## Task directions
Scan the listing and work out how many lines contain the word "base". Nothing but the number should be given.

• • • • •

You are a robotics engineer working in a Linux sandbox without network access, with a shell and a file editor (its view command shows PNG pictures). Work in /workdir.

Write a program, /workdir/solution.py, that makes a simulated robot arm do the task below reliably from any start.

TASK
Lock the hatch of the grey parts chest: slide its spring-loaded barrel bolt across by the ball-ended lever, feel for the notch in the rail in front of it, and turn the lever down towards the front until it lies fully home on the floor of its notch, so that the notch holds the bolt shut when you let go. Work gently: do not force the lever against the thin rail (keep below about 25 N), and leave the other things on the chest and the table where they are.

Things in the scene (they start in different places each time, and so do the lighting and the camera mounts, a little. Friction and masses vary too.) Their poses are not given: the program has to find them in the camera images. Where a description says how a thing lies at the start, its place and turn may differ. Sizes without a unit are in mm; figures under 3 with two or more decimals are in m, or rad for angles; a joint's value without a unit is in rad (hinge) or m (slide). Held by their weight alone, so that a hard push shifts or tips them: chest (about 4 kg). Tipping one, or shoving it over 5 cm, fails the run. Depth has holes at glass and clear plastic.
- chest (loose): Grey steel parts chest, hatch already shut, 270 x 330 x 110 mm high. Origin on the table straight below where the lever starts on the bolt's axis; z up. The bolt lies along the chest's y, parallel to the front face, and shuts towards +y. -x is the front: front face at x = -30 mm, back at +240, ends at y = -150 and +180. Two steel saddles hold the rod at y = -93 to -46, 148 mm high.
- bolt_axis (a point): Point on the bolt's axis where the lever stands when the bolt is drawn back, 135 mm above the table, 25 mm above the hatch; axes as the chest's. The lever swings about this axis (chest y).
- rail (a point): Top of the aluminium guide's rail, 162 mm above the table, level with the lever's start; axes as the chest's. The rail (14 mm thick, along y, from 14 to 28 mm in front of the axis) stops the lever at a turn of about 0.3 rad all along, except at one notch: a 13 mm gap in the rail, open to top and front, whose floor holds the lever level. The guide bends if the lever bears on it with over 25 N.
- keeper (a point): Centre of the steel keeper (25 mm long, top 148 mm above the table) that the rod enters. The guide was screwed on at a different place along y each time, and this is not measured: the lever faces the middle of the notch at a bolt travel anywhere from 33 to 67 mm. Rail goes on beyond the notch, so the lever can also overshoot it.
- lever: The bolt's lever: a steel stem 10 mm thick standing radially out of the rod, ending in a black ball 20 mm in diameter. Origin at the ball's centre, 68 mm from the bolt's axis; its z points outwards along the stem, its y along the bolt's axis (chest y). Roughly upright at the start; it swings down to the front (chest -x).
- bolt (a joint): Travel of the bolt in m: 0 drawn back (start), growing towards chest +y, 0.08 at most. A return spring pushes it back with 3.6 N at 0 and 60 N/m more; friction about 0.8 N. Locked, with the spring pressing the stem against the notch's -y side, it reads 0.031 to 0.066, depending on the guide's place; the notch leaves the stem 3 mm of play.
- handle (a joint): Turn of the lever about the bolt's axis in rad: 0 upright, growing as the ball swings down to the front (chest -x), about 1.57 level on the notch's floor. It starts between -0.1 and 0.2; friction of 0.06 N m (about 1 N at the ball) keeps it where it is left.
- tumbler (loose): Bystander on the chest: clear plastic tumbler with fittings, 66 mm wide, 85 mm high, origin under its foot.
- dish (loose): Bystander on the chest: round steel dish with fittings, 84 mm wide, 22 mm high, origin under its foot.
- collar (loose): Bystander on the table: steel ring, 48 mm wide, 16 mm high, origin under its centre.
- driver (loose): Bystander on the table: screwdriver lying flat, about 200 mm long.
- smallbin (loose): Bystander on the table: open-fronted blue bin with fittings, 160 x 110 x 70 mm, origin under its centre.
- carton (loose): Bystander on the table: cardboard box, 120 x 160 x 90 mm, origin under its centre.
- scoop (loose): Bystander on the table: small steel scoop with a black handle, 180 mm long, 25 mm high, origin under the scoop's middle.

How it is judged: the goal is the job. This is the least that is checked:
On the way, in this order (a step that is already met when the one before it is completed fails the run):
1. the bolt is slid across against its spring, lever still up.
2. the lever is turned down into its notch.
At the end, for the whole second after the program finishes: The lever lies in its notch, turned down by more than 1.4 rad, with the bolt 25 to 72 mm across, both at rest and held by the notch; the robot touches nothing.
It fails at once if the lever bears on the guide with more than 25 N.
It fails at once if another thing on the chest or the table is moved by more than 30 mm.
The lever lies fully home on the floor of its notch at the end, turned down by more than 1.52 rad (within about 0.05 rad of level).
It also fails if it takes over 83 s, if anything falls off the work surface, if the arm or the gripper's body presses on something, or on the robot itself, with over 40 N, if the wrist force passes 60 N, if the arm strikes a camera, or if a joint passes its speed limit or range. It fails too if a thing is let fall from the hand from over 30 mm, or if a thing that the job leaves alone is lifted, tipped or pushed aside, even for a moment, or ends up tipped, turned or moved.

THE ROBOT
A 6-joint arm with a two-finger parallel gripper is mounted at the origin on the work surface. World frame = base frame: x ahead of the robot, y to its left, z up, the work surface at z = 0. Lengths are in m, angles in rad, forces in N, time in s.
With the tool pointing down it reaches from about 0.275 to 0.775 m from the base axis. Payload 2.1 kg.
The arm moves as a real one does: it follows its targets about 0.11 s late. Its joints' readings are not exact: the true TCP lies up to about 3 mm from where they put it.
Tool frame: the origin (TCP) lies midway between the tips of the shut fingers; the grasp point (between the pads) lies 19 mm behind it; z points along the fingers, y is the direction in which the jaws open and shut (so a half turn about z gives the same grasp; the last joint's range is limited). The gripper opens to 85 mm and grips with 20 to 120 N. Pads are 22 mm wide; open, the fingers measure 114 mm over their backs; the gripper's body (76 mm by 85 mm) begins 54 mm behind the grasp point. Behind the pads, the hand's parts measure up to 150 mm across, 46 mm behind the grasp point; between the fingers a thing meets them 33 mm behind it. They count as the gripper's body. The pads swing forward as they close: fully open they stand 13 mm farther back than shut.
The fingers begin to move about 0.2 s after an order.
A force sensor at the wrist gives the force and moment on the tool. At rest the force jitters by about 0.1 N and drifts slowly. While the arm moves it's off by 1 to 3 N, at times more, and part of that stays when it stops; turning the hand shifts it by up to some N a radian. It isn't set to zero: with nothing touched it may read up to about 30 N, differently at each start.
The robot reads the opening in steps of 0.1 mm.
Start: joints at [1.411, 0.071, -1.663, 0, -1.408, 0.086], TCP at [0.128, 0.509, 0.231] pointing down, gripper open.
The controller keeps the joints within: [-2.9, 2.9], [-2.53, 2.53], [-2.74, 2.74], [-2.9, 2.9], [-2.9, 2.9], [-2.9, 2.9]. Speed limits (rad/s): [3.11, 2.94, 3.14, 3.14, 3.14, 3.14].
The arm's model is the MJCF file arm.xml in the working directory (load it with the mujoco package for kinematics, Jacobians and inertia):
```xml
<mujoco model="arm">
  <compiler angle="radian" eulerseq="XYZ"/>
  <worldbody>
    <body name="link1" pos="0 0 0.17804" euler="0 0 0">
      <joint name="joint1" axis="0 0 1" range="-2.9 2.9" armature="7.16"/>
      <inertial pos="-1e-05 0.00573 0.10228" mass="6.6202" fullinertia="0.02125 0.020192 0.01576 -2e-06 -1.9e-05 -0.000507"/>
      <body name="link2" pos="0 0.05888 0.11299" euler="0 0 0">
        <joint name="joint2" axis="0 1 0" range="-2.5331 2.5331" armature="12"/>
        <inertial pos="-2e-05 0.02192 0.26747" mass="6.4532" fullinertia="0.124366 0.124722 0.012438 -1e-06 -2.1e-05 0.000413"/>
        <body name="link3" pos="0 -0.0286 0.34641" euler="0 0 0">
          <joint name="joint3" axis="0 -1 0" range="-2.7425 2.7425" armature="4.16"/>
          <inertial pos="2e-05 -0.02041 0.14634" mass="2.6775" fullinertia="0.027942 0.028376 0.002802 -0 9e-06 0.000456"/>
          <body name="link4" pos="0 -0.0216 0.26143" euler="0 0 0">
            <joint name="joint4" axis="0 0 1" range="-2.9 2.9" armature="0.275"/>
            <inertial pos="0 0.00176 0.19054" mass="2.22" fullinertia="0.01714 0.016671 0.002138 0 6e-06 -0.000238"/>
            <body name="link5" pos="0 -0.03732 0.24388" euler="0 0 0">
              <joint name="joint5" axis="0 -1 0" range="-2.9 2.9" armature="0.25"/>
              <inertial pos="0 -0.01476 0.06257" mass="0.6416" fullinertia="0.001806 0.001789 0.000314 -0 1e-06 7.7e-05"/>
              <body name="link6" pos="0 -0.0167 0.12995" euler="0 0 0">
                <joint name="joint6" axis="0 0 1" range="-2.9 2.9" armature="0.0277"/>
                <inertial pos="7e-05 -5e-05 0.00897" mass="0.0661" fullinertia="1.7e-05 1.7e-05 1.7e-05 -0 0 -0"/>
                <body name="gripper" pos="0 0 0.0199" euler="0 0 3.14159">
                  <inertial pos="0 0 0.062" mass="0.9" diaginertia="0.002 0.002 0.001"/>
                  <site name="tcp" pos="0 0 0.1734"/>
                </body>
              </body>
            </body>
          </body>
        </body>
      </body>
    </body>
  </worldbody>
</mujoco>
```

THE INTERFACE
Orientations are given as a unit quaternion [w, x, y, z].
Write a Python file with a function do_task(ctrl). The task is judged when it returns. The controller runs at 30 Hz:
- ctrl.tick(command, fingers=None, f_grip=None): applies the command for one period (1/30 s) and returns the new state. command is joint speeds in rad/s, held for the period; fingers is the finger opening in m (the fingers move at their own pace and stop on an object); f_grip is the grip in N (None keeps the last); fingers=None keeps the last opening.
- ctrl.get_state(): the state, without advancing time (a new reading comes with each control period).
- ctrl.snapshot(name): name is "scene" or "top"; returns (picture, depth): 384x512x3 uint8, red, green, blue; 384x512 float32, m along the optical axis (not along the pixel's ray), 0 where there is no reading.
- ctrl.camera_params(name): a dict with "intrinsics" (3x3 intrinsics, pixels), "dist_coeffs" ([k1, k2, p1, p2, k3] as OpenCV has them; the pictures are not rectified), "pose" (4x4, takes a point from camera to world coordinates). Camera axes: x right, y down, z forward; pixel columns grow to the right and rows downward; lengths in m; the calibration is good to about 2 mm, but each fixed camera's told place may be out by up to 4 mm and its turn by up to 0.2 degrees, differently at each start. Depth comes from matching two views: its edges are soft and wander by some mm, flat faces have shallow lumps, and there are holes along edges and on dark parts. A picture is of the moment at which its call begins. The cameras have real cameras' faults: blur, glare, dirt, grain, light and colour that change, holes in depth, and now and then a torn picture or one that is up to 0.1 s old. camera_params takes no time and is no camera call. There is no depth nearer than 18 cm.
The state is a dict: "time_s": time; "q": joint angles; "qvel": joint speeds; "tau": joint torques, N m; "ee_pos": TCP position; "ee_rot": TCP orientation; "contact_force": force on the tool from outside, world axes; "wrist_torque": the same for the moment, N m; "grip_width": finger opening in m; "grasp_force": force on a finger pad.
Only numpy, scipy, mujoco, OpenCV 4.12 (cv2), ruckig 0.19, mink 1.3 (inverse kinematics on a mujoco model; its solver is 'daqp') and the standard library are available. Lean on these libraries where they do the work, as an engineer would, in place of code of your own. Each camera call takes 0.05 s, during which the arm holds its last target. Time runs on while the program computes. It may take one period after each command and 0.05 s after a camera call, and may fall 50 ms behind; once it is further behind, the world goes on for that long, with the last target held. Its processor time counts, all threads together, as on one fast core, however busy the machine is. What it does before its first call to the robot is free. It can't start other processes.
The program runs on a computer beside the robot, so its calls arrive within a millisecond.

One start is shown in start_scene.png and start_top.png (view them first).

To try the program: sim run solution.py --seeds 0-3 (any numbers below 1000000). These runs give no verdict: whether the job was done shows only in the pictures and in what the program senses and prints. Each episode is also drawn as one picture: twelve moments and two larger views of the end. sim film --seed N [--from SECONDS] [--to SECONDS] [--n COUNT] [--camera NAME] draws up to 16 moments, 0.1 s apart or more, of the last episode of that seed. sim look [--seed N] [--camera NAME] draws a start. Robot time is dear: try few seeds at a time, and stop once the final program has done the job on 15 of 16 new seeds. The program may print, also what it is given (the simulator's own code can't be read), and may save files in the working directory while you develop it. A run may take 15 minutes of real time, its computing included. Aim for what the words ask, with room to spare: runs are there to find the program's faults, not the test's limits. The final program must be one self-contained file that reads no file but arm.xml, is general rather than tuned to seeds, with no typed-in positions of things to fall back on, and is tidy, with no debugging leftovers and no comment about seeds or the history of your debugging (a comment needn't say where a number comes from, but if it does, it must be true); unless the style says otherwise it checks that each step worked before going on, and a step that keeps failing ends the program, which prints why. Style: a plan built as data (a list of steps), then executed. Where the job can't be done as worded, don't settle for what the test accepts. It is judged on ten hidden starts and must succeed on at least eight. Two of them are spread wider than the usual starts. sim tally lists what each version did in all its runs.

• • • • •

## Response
2